Late it was. In front of King’s Cross railway station the damage of May nth was still being patched up. A water main exposed-a deep trench in the road, a dozen workmen up to their ankles in brimming water, a lone policeman waving at the traffic and directing them all south, into Finsbury, a loop past Farringdon station, through Clerkenwell and into Islington from the other side. Cal sat with the street map open, trying to follow their route by the frequent flick of his cigarette lighter, glancing all too often at his watch.

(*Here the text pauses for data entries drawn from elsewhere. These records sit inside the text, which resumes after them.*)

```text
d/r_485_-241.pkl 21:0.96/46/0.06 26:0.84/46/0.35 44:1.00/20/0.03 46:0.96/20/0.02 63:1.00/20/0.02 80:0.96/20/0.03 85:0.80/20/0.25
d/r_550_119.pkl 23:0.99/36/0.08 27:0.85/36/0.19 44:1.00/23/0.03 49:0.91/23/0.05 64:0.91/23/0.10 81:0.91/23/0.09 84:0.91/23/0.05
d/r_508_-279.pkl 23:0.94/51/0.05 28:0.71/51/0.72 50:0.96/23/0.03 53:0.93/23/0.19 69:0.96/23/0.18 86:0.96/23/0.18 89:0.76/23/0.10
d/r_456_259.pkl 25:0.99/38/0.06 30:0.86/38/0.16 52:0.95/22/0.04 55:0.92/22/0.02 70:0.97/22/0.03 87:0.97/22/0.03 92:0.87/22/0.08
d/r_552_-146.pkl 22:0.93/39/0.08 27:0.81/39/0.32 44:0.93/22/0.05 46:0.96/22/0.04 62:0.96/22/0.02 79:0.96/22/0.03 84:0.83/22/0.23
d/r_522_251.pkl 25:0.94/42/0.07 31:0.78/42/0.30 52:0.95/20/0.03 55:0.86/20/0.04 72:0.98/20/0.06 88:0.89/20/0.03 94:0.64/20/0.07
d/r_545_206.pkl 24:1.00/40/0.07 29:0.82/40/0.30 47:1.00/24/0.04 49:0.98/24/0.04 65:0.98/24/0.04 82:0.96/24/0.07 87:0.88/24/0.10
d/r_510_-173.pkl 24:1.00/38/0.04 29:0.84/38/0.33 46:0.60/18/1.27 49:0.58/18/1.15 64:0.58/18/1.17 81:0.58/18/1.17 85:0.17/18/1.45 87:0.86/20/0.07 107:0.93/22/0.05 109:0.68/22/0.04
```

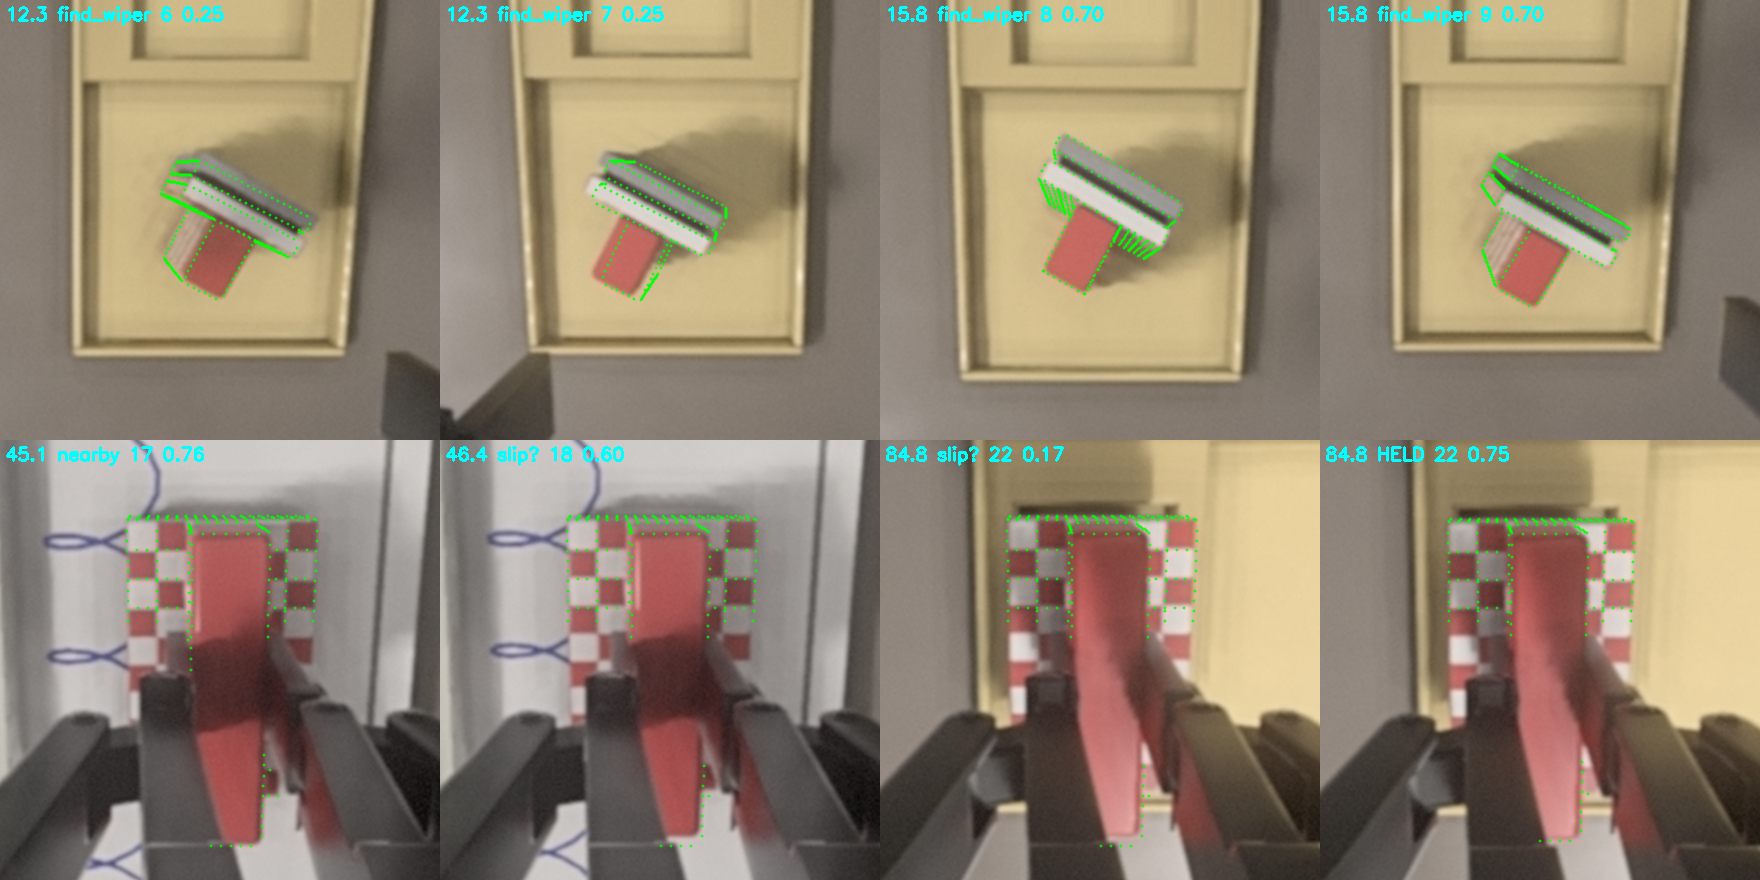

Late it was, and later. At 10.40 he paid off the cabby by Collins’ Music Hall and found Coburn Place, bent between the two public houses, zig-zagging right and left. He almost fell down the open cellar hatch of the Hand and Racquet. He struck his lighter with the ball of his thumb, held the cap open against the spring and moved slowly on with his left hand on the bricks as though to trace out his trail would somehow lead him back like Ariadne’s thread.
Flickering, miasmic light-enough to see five paces ahead; enough, too, to see the leather soles of a pair of shoes that lay on the cobblestones not twenty feet beyond the cellar. He dropped the lighter-got down on his hands and knees and groped about on the stones. Found it, struck the flint and struck it again, and in the yellow light found himself looking into the dead eyes of Walter Stilton.
‘Jesus Christ.’
He let his thumb off the lighter-sank into darkness, wondering if he’d seen what he knew he’d seen, wondering if he had the courage to look again.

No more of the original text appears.